Шли годы. Ахматову и после её кончины печатали мало. Зато доклад Жданова изучали на всех филфаках СССР, да и не только на филфаках. Он был настолько растиражирован в советское время, что, увидев в середине 1970-х годов в “дембельском альбоме” сослуживца выведенные вязью вышеприведённые три ахматовские строчки (без подписи), сопровождающие фотографию северноевропейской блондинки в кружевном бюстгальтере, явно украшавшей прежде упаковку дамского белья, я почти не сомневался: источником цитаты была именно брошюра с ждановским докладом, а не сборник стихов Ахматовой (издания были наперечёт, да и вспомните всё стихотворение — виртуозность выбора именно этого трёхстишия явно не по силам юному солдатику, здесь нужен фельдфебель). Таковы последствия вышеназванного доклада в среде “молодого советского поколения”, именем которого заклинал слушателей Жданов.

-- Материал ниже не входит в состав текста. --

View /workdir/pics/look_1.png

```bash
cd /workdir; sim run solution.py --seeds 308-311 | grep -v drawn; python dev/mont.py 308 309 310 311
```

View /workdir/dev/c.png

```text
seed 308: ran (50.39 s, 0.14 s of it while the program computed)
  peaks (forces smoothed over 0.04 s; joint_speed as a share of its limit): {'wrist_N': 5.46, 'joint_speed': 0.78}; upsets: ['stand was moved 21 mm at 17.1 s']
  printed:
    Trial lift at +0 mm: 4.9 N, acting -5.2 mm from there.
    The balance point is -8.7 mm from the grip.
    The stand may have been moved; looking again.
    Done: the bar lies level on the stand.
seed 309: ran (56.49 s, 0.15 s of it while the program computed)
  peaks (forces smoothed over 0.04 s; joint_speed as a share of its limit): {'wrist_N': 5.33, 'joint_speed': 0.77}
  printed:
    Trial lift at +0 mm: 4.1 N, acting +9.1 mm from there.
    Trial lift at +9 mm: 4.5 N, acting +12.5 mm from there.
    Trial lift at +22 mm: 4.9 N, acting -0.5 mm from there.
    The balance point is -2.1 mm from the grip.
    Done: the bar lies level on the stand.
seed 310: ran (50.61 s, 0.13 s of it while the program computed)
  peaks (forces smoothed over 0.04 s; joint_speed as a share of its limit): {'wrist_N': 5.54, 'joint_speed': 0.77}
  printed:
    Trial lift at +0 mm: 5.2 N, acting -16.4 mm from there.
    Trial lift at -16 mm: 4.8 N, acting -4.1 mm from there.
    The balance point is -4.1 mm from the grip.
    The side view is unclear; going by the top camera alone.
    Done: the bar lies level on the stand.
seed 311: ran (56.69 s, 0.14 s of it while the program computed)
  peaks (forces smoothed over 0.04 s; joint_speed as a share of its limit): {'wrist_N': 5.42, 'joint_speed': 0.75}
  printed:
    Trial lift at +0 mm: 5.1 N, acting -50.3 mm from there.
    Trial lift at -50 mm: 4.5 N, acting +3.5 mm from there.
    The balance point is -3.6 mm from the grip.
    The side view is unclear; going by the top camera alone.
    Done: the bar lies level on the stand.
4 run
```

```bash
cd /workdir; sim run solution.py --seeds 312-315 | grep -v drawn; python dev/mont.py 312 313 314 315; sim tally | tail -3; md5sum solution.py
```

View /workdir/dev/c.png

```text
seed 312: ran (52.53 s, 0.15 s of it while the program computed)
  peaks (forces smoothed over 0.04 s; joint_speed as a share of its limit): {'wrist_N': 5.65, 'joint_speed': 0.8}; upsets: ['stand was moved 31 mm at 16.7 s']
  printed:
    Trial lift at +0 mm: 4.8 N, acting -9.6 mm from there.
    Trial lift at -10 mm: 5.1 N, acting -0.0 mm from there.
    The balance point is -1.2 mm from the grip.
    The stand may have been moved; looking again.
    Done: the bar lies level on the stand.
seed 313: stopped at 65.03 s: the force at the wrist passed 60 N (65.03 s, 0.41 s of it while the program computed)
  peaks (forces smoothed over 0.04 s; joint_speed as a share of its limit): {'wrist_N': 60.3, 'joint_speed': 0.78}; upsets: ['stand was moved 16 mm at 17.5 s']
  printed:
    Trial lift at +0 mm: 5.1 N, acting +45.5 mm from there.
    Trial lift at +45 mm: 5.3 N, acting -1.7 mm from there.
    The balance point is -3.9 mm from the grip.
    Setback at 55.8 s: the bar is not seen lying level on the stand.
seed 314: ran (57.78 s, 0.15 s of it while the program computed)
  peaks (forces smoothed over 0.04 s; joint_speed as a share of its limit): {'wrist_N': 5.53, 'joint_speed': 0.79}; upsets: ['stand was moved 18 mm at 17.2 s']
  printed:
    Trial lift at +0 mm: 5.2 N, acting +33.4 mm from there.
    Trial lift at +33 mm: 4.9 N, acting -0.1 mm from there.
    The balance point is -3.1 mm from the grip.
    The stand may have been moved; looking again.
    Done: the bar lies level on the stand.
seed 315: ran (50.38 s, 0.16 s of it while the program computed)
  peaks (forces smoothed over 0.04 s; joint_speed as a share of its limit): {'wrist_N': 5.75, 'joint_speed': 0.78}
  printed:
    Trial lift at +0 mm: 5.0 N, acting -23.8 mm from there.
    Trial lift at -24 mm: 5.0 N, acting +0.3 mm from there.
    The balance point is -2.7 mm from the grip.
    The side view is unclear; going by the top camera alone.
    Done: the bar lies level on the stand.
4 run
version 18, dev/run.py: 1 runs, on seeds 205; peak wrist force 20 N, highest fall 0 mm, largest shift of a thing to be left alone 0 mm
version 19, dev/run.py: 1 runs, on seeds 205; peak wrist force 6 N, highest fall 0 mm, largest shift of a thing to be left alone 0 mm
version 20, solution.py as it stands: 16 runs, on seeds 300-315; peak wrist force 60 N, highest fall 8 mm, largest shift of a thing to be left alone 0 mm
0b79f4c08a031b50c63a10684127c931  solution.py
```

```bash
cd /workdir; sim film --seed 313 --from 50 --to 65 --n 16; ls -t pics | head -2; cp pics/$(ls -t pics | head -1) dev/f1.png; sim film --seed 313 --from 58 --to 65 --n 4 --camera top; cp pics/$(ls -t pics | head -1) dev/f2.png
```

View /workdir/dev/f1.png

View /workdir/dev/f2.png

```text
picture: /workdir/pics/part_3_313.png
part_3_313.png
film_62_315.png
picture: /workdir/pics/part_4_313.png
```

Я долго не мог понять тайну энергии ахматовской строки, её невероятной и всесторонней подвижности. Но теперь, кажется, что-то о её происхождении знаю.
“Она была неутомимой наядой в воде, неутомимой скиталицей-пешеходом, лазала как кошка и плавала как рыба” (Валерия Срезневская о своей подруге Анне Ахматовой).
“Вы знаете, в каком виде тогда барышни ездили на пляж? Корсет, сверху лиф, две юбки — одна из них крахмальная — и шёлковое платье. <...> И тут появлялось чудовище — я — в платье на голом теле, босая. Я прыгала в море и уплывала часа на два. Возвращалась, надевала платье на голое тело — платье от соли торчало на мне колом…” (Анна Ахматова в записи Л.К. Чуковской).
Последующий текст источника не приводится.